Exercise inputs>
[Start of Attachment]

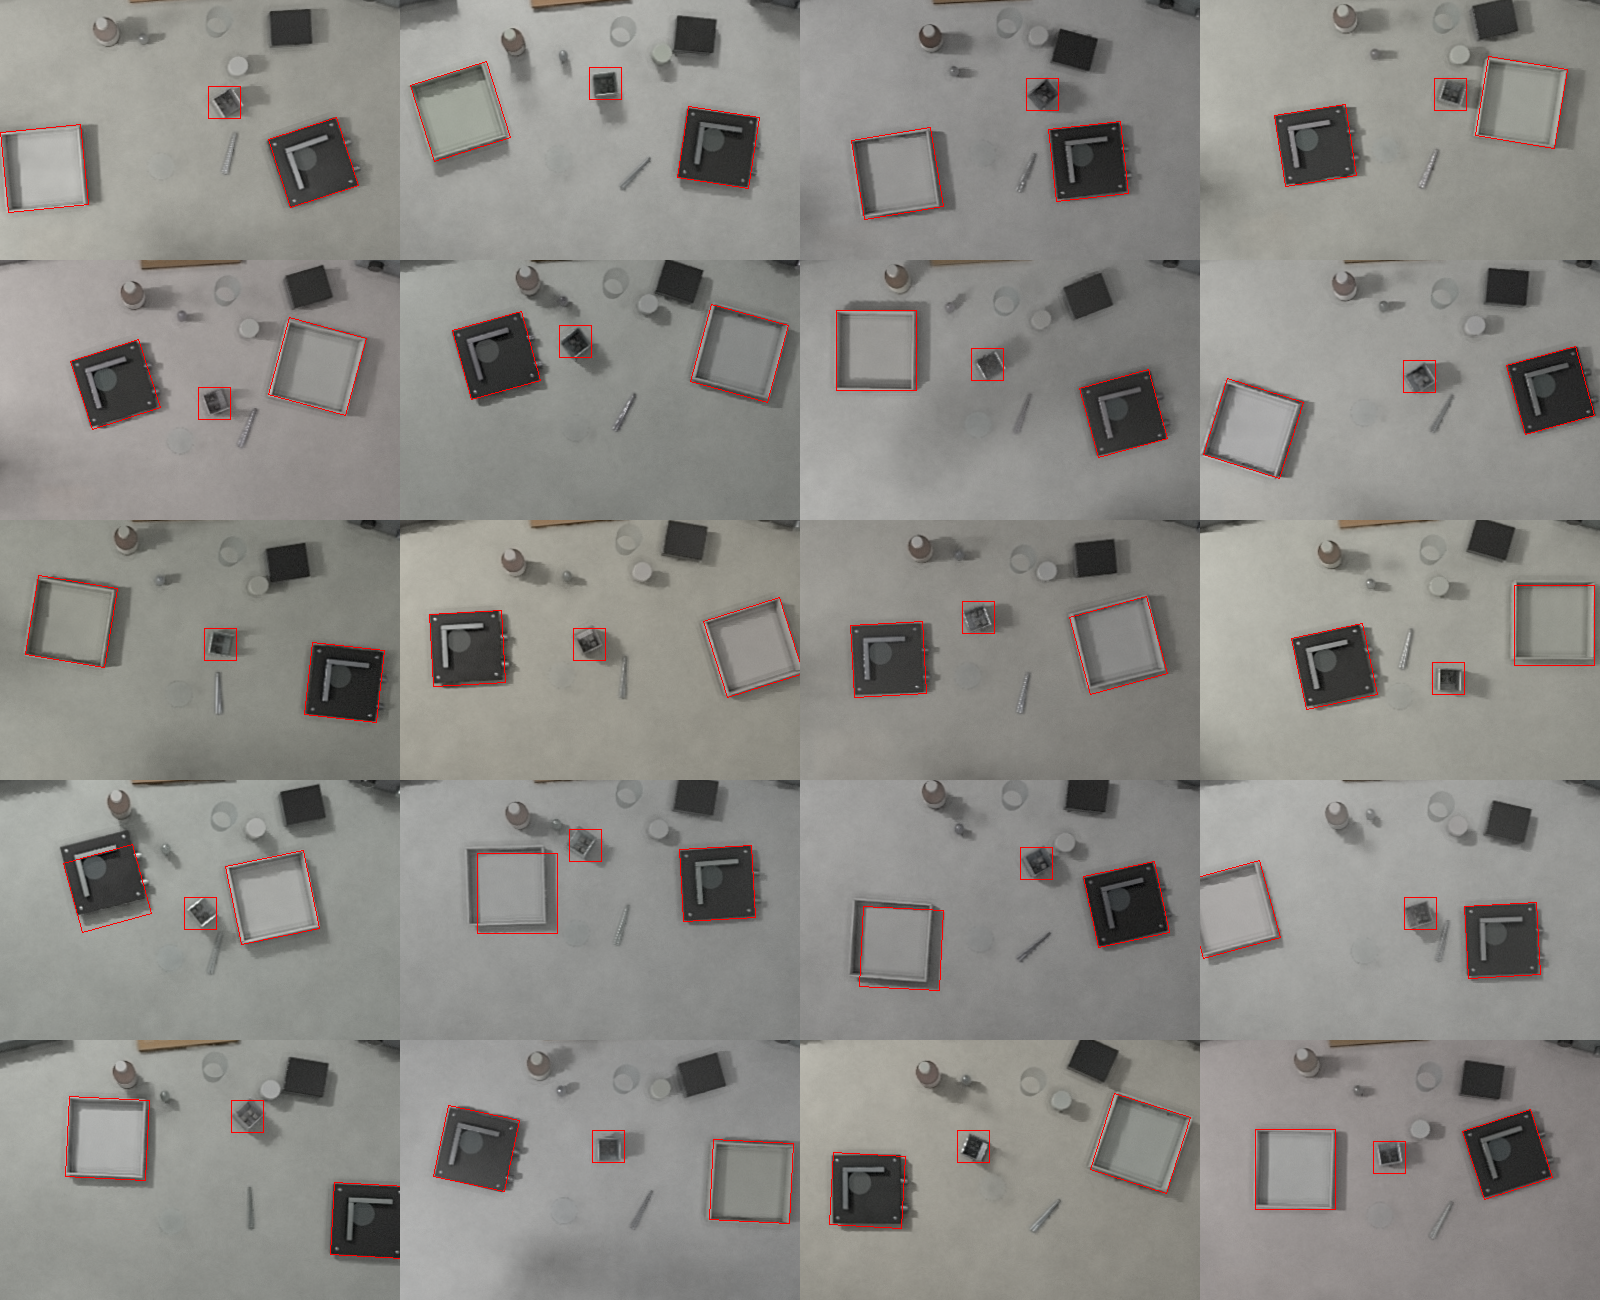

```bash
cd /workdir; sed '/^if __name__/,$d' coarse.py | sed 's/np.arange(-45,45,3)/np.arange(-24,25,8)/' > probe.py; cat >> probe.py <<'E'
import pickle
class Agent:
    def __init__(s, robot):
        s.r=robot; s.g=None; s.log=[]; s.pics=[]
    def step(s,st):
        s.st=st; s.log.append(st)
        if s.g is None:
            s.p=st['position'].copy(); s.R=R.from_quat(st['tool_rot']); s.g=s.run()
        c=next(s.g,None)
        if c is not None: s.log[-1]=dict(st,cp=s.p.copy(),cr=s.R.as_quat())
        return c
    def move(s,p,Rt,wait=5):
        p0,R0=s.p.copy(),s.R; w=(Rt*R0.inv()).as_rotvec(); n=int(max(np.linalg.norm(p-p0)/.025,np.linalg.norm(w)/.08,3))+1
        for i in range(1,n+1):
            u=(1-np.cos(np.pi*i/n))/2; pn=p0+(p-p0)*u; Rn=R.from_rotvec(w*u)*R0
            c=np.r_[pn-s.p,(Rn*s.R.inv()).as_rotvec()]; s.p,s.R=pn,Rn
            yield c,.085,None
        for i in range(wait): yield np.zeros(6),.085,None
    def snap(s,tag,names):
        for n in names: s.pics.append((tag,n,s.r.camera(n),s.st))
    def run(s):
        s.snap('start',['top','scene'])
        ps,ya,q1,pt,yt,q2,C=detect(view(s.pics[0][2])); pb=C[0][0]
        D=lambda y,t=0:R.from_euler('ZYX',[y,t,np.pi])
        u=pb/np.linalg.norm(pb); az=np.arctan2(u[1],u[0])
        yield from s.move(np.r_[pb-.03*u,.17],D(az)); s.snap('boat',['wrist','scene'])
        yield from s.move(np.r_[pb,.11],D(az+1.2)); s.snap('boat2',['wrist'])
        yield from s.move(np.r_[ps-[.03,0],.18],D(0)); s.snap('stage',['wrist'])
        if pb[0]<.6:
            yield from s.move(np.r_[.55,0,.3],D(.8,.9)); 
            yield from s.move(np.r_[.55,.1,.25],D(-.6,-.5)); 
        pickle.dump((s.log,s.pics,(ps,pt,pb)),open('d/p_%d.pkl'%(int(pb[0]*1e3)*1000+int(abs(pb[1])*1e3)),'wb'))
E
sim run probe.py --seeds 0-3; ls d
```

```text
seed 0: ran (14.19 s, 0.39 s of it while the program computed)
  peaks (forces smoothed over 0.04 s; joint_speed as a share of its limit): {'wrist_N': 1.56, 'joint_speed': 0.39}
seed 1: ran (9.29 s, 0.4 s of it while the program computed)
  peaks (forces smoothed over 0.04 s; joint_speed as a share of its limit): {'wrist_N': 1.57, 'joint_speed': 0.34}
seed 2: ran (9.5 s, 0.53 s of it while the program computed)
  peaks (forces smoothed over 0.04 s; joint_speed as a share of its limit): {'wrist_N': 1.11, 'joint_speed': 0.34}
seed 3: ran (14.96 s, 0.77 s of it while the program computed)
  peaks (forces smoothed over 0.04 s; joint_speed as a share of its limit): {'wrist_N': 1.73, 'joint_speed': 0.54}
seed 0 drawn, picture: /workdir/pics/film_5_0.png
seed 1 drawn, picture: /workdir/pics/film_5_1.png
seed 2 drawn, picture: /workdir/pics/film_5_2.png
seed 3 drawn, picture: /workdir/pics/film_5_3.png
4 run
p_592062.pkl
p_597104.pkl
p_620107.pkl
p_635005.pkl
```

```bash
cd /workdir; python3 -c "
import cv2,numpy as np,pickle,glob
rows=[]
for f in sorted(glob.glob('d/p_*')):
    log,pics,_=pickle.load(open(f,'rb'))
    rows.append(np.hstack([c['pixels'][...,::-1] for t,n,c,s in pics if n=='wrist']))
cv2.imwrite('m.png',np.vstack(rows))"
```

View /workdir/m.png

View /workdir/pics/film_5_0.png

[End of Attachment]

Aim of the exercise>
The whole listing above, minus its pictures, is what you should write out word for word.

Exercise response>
```bash
cd /workdir; sed '/^if __name__/,$d' coarse.py | sed 's/np.arange(-45,45,3)/np.arange(-24,25,8)/' > probe.py; cat >> probe.py <<'E'
import pickle
class Agent:
    def __init__(s, robot):
        s.r=robot; s.g=None; s.log=[]; s.pics=[]
    def step(s,st):
        s.st=st; s.log.append(st)
        if s.g is None:
            s.p=st['position'].copy(); s.R=R.from_quat(st['tool_rot']); s.g=s.run()
        c=next(s.g,None)
        if c is not None: s.log[-1]=dict(st,cp=s.p.copy(),cr=s.R.as_quat())
        return c
    def move(s,p,Rt,wait=5):
        p0,R0=s.p.copy(),s.R; w=(Rt*R0.inv()).as_rotvec(); n=int(max(np.linalg.norm(p-p0)/.025,np.linalg.norm(w)/.08,3))+1
        for i in range(1,n+1):
            u=(1-np.cos(np.pi*i/n))/2; pn=p0+(p-p0)*u; Rn=R.from_rotvec(w*u)*R0
            c=np.r_[pn-s.p,(Rn*s.R.inv()).as_rotvec()]; s.p,s.R=pn,Rn
            yield c,.085,None
        for i in range(wait): yield np.zeros(6),.085,None
    def snap(s,tag,names):
        for n in names: s.pics.append((tag,n,s.r.camera(n),s.st))
    def run(s):
        s.snap('start',['top','scene'])
        ps,ya,q1,pt,yt,q2,C=detect(view(s.pics[0][2])); pb=C[0][0]
        D=lambda y,t=0:R.from_euler('ZYX',[y,t,np.pi])
        u=pb/np.linalg.norm(pb); az=np.arctan2(u[1],u[0])
        yield from s.move(np.r_[pb-.03*u,.17],D(az)); s.snap('boat',['wrist','scene'])
        yield from s.move(np.r_[pb,.11],D(az+1.2)); s.snap('boat2',['wrist'])
        yield from s.move(np.r_[ps-[.03,0],.18],D(0)); s.snap('stage',['wrist'])
        if pb[0]<.6:
            yield from s.move(np.r_[.55,0,.3],D(.8,.9)); 
            yield from s.move(np.r_[.55,.1,.25],D(-.6,-.5)); 
        pickle.dump((s.log,s.pics,(ps,pt,pb)),open('d/p_%d.pkl'%(int(pb[0]*1e3)*1000+int(abs(pb[1])*1e3)),'wb'))
E
sim run probe.py --seeds 0-3; ls d
```

```text
seed 0: ran (14.19 s, 0.39 s of it while the program computed)
  peaks (forces smoothed over 0.04 s; joint_speed as a share of its limit): {'wrist_N': 1.56, 'joint_speed': 0.39}
seed 1: ran (9.29 s, 0.4 s of it while the program computed)
  peaks (forces smoothed over 0.04 s; joint_speed as a share of its limit): {'wrist_N': 1.57, 'joint_speed': 0.34}
seed 2: ran (9.5 s, 0.53 s of it while the program computed)
  peaks (forces smoothed over 0.04 s; joint_speed as a share of its limit): {'wrist_N': 1.11, 'joint_speed': 0.34}
seed 3: ran (14.96 s, 0.77 s of it while the program computed)
  peaks (forces smoothed over 0.04 s; joint_speed as a share of its limit): {'wrist_N': 1.73, 'joint_speed': 0.54}
seed 0 drawn, picture: /workdir/pics/film_5_0.png
seed 1 drawn, picture: /workdir/pics/film_5_1.png
seed 2 drawn, picture: /workdir/pics/film_5_2.png
seed 3 drawn, picture: /workdir/pics/film_5_3.png
4 run
p_592062.pkl
p_597104.pkl
p_620107.pkl
p_635005.pkl
```

```bash
cd /workdir; python3 -c "
import cv2,numpy as np,pickle,glob
rows=[]
for f in sorted(glob.glob('d/p_*')):
    log,pics,_=pickle.load(open(f,'rb'))
    rows.append(np.hstack([c['pixels'][...,::-1] for t,n,c,s in pics if n=='wrist']))
cv2.imwrite('m.png',np.vstack(rows))"
```

View /workdir/m.png

View /workdir/pics/film_5_0.png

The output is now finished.